Monday, December 22, 2008

The One About the News

I'm going to stop following the news for a while. It's depressing hearing about poor billionaires whose companies are going out of business without a loan from the workers, I'm sick of hearing about psychopath mothers who bury their children in shallow graves a block away from their house, and the inept police force investigating the crimes. I don't care how the local sports teams are doing and could care less about what my tax dollars are doing in down town Rochester. I don't care anymore about who Obama puts in what position and I really don't care about the uproar from either side of the aisle. I don't even care who Minnesota's next senator will be. I don't care about the little old lady who has Parkinson's and voted for three candidates, nor do I care about her intent.

I rant, therefore I am.

On a lighter note, my pregnant wife is STILL sick. She throws up more than she eats, it's kind of scary. Most recently she has taken up puking into a bowl. Not such a bad idea, puke where you are, clean it up, forget about it. No need to run to a receptacle, let the receptacle come to you. No problem until you realize who has to empty the receptacle. I do my best to not add to the concoction, keeping my nose as far away as possible. I remember the good old days when her throwing up meant I had the disturbance of listening to it, until I turned the volume up on the TV. Now I have become an active participant. I will be singing the praises of the second trimester. I will rejoice and sing praise. I will dance through the streets. People will lock their doors and bring their kids out from the streets. Police will swarm, and I will be detained. But it will all be worthwhile, for the second trimester will have arrived.

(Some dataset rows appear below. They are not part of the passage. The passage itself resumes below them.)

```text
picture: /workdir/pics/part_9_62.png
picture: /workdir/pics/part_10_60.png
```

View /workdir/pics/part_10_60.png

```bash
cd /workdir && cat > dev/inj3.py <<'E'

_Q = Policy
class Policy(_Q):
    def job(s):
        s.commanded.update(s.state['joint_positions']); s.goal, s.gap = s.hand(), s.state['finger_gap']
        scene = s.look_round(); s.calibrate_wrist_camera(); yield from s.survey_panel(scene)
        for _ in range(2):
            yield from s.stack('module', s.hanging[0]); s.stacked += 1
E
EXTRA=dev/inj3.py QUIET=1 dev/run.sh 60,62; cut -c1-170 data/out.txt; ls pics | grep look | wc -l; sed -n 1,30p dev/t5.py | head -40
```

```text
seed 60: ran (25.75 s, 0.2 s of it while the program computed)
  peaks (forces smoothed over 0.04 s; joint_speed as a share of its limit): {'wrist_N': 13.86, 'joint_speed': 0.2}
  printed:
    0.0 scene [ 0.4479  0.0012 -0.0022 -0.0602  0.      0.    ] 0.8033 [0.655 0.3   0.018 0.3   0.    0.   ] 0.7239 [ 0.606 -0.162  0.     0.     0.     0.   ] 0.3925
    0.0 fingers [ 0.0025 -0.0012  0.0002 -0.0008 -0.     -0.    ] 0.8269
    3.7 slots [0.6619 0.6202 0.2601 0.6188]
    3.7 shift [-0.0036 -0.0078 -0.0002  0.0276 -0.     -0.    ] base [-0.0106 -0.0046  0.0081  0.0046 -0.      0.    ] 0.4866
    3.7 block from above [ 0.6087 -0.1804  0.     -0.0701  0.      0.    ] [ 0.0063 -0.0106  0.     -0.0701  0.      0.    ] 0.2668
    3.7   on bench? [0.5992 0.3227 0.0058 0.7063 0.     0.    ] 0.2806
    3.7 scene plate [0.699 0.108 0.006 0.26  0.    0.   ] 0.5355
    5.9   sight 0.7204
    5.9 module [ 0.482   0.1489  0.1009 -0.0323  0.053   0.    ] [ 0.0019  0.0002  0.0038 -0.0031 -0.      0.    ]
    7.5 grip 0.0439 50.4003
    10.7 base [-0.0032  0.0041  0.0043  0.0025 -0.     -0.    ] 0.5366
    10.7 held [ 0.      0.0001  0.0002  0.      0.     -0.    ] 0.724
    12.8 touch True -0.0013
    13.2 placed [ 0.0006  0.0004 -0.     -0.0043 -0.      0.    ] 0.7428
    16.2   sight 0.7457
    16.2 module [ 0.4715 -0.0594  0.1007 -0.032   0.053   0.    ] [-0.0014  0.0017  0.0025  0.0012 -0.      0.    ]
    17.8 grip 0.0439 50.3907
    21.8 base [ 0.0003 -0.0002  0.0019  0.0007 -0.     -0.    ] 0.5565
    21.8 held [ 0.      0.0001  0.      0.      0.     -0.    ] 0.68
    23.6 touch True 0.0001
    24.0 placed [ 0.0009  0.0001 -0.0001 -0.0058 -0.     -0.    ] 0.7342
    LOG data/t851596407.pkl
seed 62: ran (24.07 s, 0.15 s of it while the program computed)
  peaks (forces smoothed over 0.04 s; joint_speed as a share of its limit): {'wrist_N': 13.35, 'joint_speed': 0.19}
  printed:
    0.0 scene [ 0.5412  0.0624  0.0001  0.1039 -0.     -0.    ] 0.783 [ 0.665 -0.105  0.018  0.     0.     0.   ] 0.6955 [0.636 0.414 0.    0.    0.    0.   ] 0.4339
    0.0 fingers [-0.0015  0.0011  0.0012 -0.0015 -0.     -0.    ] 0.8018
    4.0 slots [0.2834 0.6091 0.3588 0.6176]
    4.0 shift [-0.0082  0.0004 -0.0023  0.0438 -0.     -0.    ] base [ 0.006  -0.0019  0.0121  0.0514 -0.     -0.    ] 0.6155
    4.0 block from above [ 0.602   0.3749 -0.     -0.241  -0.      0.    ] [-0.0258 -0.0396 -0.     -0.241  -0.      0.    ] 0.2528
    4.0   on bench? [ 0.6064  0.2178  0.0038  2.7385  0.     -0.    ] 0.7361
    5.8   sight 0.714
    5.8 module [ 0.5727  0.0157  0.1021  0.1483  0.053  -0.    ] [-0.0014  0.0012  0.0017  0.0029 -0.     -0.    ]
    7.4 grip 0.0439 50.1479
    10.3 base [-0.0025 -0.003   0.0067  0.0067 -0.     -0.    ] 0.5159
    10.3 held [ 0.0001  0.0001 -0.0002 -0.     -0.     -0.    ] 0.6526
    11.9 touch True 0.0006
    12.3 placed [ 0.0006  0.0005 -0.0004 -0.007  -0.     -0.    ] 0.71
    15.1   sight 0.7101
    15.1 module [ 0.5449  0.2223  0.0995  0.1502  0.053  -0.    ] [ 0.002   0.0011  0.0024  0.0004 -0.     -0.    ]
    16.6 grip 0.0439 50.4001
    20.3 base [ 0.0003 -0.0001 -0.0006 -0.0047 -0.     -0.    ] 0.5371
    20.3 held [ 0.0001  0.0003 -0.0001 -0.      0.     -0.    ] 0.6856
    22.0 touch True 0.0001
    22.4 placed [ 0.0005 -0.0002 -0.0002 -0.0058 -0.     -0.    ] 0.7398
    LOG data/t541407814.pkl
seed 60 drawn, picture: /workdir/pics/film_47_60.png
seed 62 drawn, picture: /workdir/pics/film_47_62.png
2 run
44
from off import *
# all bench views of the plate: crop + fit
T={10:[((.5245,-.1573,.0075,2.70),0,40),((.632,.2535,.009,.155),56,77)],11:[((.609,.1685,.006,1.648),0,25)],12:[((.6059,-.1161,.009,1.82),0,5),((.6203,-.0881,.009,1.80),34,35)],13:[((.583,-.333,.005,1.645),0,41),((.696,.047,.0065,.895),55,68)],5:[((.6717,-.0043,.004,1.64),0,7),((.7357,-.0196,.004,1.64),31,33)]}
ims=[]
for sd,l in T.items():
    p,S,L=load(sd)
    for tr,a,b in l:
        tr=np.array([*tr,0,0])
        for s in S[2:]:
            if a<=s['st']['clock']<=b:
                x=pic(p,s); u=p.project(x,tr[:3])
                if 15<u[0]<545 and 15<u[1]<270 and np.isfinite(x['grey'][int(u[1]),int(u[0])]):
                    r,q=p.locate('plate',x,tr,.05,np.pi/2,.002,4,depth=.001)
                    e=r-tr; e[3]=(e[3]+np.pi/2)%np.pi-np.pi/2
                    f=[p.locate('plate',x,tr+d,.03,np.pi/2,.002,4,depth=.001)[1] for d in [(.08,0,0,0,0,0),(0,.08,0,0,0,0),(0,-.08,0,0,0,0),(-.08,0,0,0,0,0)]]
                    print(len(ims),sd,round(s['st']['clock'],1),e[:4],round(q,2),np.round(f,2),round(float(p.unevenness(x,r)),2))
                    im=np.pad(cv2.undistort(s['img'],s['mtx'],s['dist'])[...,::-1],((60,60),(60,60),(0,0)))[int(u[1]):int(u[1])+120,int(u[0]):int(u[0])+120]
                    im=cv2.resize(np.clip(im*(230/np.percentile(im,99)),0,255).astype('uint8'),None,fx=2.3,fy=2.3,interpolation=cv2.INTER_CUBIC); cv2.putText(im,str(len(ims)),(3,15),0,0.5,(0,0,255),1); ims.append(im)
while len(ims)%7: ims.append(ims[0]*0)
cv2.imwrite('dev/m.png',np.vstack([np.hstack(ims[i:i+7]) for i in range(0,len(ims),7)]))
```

Merry Christmas and God Bless!

Wednesday, December 10, 2008

The One About Gift Giving

For the first time in my life I'm going to send out Christmas cards with a letter. Rachel picked out the stationary and I got to use some creativity in writing it. I'll try to put the girls to work stuffing envelopes and sticking on the stamps. Remember when you used to have to lick stamps?

I'm not quite done with my Christmas shopping yet. I always have a problem with getting the perfect gift. I always feel like the gift is somehow beneath the recipient. I think about getting flowers for Rachel and I imagine her getting them and thinking, "Gee, roses? They're for guys who cheat on their wives." or "Yellow flowers? I don't want yellow flowers in my house. What am I going to do with yellow flowers? If only he had gotten me blue flowers. There's something I could work with." So I start picking out blue flowers, and it hits me again, "Blue flowers? Doesn't he love me? If he loved me he'd get me daisies and lilies and wild flowers." So I start looking for wild flowers and it hits me, She wouldn't say anything like that. She would be so grateful for me even thinking of her that I'm afraid she would faint. Yes, she would faint if I bought her flowers. That would hurt the baby. I'd better not do it. Besides, she's more practical, she'd want me to use the money to pay down the debt from the wedding. (Do you see the next trend coming?) In fact, she'd probably get mad at me for spending money at all. She'd say "Flowers? Delivered? What did you spend on these, $50?" I'd stammer for a few seconds, then come out with it, "Yes, $55." and she'd say "$55 for flowers? They're going to die in a 3 days. That's $18 per day for flowers to be in the house. We can't afford $18 per day!" Again, she'd never said those things. In fact, she's never said anything like that before. There's no reason to think that she'd be mad at me for buying her flowers, or for spending an average of $18 per day on anything, if I really wanted to get it. So the flowers go unpurchased, the extra gift stays on the rack, and I put the money in my wallet and it ends up going to purchase overpriced soda in the vending machine at work.

So this Christmas, I'm going to focus on giving gifts for the feeling I get in giving them. I'm not going to worry about what color someone likes or if a certain style might not be their taste. I'll give a gift receipt, and when mom opens her camaflauged wading boots she'll at least have some good conversation for her co-workers.